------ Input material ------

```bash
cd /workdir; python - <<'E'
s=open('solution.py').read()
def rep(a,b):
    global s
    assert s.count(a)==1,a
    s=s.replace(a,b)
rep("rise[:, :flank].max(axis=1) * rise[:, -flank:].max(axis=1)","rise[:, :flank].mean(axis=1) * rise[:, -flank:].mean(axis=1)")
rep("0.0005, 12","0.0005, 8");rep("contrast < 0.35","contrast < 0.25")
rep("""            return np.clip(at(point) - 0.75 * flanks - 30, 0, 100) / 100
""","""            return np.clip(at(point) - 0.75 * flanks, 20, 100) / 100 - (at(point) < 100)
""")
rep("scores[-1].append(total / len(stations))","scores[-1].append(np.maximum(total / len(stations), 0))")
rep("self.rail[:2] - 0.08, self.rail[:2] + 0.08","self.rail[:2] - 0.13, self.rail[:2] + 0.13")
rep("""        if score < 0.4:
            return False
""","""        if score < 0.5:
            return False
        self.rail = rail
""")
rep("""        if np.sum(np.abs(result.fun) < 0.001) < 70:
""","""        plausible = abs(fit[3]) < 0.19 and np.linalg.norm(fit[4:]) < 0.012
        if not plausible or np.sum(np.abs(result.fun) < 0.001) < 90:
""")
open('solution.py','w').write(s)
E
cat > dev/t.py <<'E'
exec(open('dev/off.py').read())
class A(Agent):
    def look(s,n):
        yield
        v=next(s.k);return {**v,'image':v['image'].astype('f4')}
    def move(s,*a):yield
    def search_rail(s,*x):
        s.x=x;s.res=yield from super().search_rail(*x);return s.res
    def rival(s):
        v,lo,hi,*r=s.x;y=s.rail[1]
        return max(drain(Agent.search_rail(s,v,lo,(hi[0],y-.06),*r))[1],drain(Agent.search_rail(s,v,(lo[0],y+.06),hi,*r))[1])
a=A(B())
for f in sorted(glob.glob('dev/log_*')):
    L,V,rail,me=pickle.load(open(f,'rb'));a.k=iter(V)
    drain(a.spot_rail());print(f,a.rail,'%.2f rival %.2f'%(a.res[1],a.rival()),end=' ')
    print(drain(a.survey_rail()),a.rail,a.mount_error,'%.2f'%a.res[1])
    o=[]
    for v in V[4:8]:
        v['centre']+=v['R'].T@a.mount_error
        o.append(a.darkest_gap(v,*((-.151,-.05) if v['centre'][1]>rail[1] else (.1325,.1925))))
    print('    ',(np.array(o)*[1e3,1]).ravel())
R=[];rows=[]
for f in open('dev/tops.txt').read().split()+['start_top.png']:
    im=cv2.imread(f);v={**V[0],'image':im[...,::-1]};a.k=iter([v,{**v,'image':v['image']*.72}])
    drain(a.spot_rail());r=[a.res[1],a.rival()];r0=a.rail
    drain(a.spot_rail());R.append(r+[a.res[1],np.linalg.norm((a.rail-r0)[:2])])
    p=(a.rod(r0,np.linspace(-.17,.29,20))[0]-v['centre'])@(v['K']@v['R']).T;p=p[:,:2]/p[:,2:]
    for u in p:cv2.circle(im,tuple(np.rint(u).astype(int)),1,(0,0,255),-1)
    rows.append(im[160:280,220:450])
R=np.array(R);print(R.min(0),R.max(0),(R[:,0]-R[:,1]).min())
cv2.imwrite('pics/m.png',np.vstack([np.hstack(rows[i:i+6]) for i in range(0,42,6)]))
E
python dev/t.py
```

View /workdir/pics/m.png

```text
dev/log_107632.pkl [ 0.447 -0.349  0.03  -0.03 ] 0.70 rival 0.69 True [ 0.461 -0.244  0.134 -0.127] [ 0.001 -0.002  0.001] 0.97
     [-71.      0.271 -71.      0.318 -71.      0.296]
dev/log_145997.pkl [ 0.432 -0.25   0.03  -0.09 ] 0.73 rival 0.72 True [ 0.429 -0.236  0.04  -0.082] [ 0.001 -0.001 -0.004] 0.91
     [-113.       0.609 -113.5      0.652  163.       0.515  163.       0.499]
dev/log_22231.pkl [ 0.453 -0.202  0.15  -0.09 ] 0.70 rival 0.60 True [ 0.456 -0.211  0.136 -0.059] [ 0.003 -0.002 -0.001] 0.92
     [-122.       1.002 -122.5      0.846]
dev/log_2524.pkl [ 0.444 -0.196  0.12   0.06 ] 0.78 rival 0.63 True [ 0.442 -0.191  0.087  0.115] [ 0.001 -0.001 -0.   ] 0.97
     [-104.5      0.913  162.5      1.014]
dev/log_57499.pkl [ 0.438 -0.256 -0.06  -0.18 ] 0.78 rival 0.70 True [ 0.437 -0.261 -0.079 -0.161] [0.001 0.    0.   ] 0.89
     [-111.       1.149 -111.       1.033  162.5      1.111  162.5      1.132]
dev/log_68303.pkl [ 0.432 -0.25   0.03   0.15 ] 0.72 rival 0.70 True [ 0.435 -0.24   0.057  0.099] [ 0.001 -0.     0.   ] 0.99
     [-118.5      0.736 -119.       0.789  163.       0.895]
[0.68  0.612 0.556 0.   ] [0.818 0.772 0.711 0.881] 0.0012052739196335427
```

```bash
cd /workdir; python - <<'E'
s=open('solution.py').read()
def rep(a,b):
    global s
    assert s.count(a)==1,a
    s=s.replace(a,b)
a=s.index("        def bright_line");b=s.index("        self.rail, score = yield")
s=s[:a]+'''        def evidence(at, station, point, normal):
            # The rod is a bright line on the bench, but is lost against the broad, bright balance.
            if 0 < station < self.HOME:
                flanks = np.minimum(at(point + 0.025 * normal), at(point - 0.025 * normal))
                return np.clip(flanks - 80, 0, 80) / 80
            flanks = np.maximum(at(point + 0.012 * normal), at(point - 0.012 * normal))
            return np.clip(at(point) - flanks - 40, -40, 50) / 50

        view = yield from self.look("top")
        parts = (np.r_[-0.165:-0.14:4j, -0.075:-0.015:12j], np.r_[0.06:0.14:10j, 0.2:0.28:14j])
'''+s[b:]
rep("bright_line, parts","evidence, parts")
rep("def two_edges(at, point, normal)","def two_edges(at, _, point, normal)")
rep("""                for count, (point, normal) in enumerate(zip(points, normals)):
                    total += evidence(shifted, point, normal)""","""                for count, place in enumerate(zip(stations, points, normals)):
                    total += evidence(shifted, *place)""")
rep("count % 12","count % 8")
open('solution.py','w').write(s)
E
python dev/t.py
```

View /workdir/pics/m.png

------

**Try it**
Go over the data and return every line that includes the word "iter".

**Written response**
    L,V,rail,me=pickle.load(open(f,'rb'));a.k=iter(V)
    im=cv2.imread(f);v={**V[0],'image':im[...,::-1]};a.k=iter([v,{**v,'image':v['image']*.72}])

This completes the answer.